The Lutheran in me is always uneasy with the term "mystic". In the history of the Reformation one of the most problematic issues that showed up was the false teaching of Enthusiasm. The strongest form of Enthusiasm I can think of was that of
Thomas Müntzer.
And it is this dichotomy, the external word vs the internal experience that is of serious consideration and consequence.
To rely on the internal experience rather than the external word turns the Christian away from God's objective means of grace, away from God's objective Self-Disclosure to us in time and history and in the here and now of the Church through Word and Sacrament is, fundamentally, to turn away from God as God Himself would be known and toward self-made religions and spiritualities. It is, at its heart,
the distinction between true worship and idolatry.
A mysticism that is internalized as direct experience of the Spirit--aka Enthusiasm--is, from a Lutheran POV, diabolical.
Literally. This isn't to deny internal dimensions of the Christian life. But proper Christian "mysticality" is external, God's Mysteries, namely Word and Sacrament.
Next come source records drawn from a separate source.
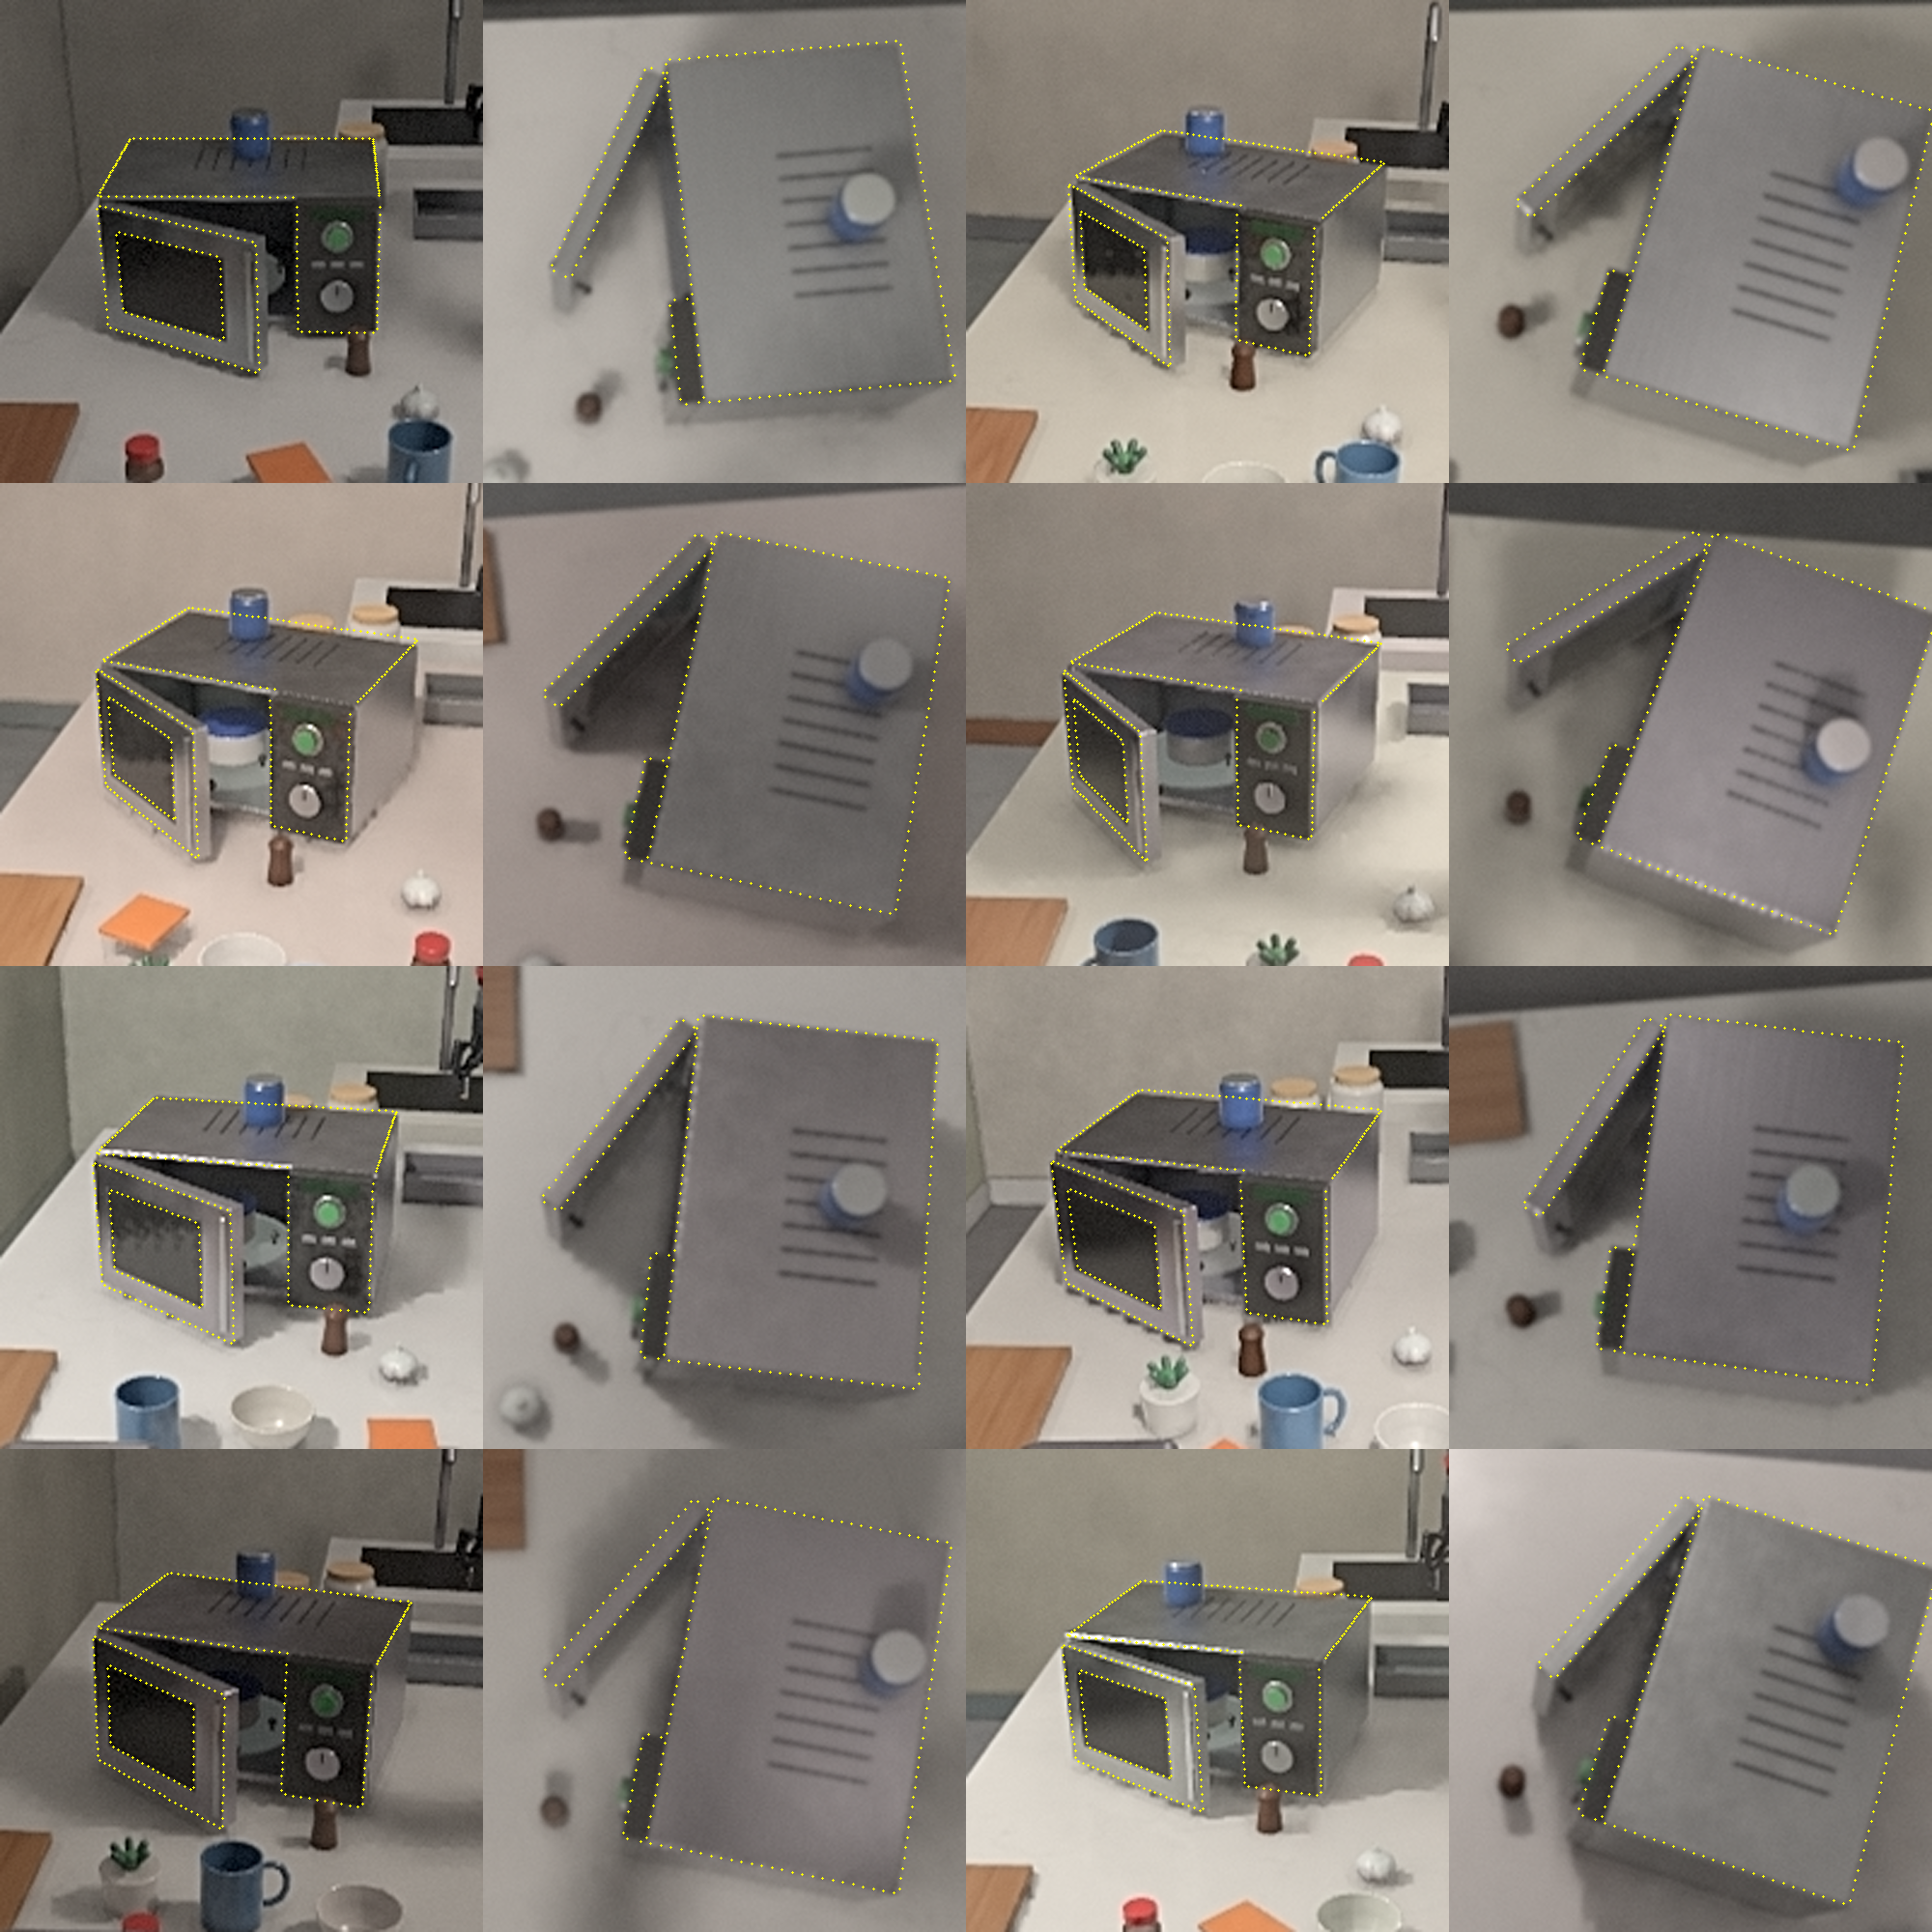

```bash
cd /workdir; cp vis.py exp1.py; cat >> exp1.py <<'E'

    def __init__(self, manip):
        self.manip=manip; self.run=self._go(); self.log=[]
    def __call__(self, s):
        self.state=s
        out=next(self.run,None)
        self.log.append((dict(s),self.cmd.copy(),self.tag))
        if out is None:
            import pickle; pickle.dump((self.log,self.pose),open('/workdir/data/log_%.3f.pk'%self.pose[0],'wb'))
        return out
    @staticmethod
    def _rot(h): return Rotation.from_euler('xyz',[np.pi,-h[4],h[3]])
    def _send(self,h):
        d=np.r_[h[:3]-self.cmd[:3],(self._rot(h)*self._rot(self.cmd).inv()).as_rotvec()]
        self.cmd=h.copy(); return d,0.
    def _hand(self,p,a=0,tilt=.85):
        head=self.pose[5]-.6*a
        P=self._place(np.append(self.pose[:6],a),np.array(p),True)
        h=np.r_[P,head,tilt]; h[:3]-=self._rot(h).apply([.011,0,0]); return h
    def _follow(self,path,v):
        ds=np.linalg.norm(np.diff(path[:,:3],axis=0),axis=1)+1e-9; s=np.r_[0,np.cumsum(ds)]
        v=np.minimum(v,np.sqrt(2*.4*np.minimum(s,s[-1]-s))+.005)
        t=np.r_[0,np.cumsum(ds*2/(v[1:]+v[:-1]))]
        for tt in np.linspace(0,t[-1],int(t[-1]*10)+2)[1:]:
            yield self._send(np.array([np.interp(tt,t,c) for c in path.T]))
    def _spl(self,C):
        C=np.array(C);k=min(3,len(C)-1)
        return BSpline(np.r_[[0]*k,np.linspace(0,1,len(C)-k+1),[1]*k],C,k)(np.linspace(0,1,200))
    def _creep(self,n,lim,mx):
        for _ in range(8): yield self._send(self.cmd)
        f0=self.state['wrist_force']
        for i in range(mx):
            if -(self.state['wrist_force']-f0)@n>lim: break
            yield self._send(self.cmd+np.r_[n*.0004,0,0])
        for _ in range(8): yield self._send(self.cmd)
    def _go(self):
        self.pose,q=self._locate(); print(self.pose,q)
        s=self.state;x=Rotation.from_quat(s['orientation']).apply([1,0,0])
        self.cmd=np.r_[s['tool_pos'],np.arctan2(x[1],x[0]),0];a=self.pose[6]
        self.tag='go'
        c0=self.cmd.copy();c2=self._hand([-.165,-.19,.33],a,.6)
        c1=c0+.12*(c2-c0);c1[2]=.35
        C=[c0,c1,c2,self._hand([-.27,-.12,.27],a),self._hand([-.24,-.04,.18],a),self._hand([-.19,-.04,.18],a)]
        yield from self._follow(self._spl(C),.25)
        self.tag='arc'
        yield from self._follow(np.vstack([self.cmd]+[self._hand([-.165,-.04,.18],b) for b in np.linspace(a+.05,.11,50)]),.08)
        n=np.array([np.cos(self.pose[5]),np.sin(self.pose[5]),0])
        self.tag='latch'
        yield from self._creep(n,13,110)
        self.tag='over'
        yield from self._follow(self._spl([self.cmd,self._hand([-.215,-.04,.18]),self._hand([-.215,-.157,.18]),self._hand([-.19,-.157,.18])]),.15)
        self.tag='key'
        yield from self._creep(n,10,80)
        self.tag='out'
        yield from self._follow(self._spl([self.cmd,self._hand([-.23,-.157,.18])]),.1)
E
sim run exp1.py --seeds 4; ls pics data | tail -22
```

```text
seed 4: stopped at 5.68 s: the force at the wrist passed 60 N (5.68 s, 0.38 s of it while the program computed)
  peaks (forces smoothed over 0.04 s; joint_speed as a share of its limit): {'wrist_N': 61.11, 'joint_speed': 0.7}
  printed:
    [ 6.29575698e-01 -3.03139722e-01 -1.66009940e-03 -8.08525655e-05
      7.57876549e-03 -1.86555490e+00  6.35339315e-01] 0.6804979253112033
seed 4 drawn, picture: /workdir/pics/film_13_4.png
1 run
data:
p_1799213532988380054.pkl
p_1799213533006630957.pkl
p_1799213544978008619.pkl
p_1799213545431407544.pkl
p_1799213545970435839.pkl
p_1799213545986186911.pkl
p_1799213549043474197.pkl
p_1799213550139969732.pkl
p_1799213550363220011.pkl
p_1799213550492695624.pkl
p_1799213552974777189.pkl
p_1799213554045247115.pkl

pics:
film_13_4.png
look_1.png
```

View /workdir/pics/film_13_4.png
Mystery as in God
Revelatus, not something secret whereby man tries to know God in His Hiddenness (God
Absconditus). The heart of the Christian faith is God-Revealed, not God-Hidden. God revealed in the Person and work of Jesus Christ our Lord, and His plan of redemption, His revealed counsel and will unveiled in Jesus, the Good News of His love for us through Christ who gave His life for us, and through whom we have mystical union with God as grace plainly seen and given.
The Christian life is something given from outside of ourselves, publicly, visibly, tangibly, externally; not in something to be discovered from within. It is a life that comes extra nos, from outside of ourselves, by grace; this faith we receive is a gift from God in which the Christian can confidently believe in what God has said and done. That is the Mystery of Christian life--life from God, given from God,
Grace.
So much of what is contrived as "mystical", at least in the present times, is an esoteric, internalized, even occult spirituality--of finding the divine from within, of meeting God within myself--that to know myself is to know God. But I am not where God is found, I am the antithesis of God because of my sin, in my mortality, in the total estrangement of myself by my passions from God and thus my need of grace to reconcile me to God, and give me what I have not: Life.